Our goals are to boost T cell immunity targeted against breast cancer utilizing a tumor antigen-loaded DC vaccine, to enhance chemotherapy effectiveness and decrease tumor metastagenicity, and to decrease the recurrence rates of LA TNBC and ER+/HER2- BC. Patients will be treated with a combination of antigen-loaded DC vaccinations along with standard preoperative chemotherapy, to improve immunogenicity and to increase the pCR rate achieved with standard therapy. The trial will consist of 2 patient cohorts: TNBC and ER+/HER2- BC.

Study Timeline

• Study First Submitted: 2013-12-04
• Study First Submitted QC: 2013-12-17
• Study First Posted: 2013-12-23
• Study Start: 2014-05
• Primary Completion: 2019-09-18
• Study Completion: 2019-09-18
• Results First Submitted: 2020-02-28
• Results First Submitted QC: 2020-02-28
• Results First Posted: 2020-03-13
• Status Verified: 2021-10
• Last Update Submitted: 2021-10-07
• Last Update Posted: 2021-10-11

Recruitment & Eligibility

• Status: COMPLETED
• Sex: Female
• Target Recruitment: 10

Inclusion Criteria

A patient will be considered for enrollment in this study if all of the following criteria are met:

1. Female patients ≥18 years of age.

2. Have either:

   1. locally advanced TNBC defined as invasive ductal cancer; ER- tumors with <10% of tumor nuclei immunoreactive; PR- tumors with <10% of tumor nuclei immunoreactive; T3 or T4 disease, regardless of nodal status (T2 disease is eligible if there are positive lymph nodes present by physical exam or imaging evaluation or histological evaluation, OR
   2. High-risk ER+ breast cancer defined as grade 3 invasive ductal or mixed ductal/lobular cancers, or grade 2 with Ki67 ≥20%; node positive as evidenced by physical exam or imaging evaluation or histological evaluation.

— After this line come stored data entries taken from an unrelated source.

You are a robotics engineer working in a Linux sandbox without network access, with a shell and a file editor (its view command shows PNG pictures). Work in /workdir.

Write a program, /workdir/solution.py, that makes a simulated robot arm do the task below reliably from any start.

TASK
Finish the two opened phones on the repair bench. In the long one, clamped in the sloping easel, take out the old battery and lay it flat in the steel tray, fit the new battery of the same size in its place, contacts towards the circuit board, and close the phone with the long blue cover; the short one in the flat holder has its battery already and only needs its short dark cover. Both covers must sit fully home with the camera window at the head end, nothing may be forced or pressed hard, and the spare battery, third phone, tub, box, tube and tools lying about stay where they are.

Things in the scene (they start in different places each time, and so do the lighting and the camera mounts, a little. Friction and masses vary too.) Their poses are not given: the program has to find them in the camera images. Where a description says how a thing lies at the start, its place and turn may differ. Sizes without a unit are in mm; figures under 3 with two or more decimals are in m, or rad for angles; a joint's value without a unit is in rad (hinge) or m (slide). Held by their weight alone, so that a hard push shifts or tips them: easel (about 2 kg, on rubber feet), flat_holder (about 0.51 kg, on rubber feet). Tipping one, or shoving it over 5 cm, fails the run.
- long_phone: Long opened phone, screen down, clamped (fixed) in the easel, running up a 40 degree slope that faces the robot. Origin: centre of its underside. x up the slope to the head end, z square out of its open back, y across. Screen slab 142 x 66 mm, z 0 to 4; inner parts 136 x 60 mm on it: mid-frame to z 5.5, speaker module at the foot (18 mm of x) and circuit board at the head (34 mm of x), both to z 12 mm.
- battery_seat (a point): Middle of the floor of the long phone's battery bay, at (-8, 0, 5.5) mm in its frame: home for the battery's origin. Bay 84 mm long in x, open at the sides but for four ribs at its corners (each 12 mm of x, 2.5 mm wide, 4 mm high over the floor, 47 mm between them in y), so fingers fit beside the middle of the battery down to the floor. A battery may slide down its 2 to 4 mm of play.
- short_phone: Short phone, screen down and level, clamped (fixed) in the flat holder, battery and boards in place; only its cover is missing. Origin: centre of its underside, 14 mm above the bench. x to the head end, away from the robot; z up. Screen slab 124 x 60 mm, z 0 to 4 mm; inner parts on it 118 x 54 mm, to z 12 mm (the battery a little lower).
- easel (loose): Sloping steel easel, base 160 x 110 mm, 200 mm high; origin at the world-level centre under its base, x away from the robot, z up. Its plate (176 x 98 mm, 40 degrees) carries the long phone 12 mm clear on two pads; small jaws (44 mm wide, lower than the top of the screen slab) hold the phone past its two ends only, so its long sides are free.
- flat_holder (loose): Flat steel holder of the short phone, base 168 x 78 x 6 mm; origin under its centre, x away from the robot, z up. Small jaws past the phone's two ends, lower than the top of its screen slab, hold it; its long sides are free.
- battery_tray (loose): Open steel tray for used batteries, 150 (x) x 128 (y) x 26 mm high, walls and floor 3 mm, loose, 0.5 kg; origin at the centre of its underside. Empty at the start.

3. HER2- negative breast cancer. If HER2-, it is defined as follows:

   1. FISH-negative (FISH ratio <2.0), or
   2. IHC 0-1+, or
   3. IHC 2+ AND FISH-negative (FISH ratio<2.0)

4. Eastern Cooperative Oncology Group (ECOG) Performance Status of 0-1

5. Adequate hematologic function, defined by:

   1. Absolute neutrophil count (ANC) >1500/mm3
   2. Platelet count ≥100,000/mm3
   3. Hemoglobin >9 g/dL (in the absence of red blood cell transfusion)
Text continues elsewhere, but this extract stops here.